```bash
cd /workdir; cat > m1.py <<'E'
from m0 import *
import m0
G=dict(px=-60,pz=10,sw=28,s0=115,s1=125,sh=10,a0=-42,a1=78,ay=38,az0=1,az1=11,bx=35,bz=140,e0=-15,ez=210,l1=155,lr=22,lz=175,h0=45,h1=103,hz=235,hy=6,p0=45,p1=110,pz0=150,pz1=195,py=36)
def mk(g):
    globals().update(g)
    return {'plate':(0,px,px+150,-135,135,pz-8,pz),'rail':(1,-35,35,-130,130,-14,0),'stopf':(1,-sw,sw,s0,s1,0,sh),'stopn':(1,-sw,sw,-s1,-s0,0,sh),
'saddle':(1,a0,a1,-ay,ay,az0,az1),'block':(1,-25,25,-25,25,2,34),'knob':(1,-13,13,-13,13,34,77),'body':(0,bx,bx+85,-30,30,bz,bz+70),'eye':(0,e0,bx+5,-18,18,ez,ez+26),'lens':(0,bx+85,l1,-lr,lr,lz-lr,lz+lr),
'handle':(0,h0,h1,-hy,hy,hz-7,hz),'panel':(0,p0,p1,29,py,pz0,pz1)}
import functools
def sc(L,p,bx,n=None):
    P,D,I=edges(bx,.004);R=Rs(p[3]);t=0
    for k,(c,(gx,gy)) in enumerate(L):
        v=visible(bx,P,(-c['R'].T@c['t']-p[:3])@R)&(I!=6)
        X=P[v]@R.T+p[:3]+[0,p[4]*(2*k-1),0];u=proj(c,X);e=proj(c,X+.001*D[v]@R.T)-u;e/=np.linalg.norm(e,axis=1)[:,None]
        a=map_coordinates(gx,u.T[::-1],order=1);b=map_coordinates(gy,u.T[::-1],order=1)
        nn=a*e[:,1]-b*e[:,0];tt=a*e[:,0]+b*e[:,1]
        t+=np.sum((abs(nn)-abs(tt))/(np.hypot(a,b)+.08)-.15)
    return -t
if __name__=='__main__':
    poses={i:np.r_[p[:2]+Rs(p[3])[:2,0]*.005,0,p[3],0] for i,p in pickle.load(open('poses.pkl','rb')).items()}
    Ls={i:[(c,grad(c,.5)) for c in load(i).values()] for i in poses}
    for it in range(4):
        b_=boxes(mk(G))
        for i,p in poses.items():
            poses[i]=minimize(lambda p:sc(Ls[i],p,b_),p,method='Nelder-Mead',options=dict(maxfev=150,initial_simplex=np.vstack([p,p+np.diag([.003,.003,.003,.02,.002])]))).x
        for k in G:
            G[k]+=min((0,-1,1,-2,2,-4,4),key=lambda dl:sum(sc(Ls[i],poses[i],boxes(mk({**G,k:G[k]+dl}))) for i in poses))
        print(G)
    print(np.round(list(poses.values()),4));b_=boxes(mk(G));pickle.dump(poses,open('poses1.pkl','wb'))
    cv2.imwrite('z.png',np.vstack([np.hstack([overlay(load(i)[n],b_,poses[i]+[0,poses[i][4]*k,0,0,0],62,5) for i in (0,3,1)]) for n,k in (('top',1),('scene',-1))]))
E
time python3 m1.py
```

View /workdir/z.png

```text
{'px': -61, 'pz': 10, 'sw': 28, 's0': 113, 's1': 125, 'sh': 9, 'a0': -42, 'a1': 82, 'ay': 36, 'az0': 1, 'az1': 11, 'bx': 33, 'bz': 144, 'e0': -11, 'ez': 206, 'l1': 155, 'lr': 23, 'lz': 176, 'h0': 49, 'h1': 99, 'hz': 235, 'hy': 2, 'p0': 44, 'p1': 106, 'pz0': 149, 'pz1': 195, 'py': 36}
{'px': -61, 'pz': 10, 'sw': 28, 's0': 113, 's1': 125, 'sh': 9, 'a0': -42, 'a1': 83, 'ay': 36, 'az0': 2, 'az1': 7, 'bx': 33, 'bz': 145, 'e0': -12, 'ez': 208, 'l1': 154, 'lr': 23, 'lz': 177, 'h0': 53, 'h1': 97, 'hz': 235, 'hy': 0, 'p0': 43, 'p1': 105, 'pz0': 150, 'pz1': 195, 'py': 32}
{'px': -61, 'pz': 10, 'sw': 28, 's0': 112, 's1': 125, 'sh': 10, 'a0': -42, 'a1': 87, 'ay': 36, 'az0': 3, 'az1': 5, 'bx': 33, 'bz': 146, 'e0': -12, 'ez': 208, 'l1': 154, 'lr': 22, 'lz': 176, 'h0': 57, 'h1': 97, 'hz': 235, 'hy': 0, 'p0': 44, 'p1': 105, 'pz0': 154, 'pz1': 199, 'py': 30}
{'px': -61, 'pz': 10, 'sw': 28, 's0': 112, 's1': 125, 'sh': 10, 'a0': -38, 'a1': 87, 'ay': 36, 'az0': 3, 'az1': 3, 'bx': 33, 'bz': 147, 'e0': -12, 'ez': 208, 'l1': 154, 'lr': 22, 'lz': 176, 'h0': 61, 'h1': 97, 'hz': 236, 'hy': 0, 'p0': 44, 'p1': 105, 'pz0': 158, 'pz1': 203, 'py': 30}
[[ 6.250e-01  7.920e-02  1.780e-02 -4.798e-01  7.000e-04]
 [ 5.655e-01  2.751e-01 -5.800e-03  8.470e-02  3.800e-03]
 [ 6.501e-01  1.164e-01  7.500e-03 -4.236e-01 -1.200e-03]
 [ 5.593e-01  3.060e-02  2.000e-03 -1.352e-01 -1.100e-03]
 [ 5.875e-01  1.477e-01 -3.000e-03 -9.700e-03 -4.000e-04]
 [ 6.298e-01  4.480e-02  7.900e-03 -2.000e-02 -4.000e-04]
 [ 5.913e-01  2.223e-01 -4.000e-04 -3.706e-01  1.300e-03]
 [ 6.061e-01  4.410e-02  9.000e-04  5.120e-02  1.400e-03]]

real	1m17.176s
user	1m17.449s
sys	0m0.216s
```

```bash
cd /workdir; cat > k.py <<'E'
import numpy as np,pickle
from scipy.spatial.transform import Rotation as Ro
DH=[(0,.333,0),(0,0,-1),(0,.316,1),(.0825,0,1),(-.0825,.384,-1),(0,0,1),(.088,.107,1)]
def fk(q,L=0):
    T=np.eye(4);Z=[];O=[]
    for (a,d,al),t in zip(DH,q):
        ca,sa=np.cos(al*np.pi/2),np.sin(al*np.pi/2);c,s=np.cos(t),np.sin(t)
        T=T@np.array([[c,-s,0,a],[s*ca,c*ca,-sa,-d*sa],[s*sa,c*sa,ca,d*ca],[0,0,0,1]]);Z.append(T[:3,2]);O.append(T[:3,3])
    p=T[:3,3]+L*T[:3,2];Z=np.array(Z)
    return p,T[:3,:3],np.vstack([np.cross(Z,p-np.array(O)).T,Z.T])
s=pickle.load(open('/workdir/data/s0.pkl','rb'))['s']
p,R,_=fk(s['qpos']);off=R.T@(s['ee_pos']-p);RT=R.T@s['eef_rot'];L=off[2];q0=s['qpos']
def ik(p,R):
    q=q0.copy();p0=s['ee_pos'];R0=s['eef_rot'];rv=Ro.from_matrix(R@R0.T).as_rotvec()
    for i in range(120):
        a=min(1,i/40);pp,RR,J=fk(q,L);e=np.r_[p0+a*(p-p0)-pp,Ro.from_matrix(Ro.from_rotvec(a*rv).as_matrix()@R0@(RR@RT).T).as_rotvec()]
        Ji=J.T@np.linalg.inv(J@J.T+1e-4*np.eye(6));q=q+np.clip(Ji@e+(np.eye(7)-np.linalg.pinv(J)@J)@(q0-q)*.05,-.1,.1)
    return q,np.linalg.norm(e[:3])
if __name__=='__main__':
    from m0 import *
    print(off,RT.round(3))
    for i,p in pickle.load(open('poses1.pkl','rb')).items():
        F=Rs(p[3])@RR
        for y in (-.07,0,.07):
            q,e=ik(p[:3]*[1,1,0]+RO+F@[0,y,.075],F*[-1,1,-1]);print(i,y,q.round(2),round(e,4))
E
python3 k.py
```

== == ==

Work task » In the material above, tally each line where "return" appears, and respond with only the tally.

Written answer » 4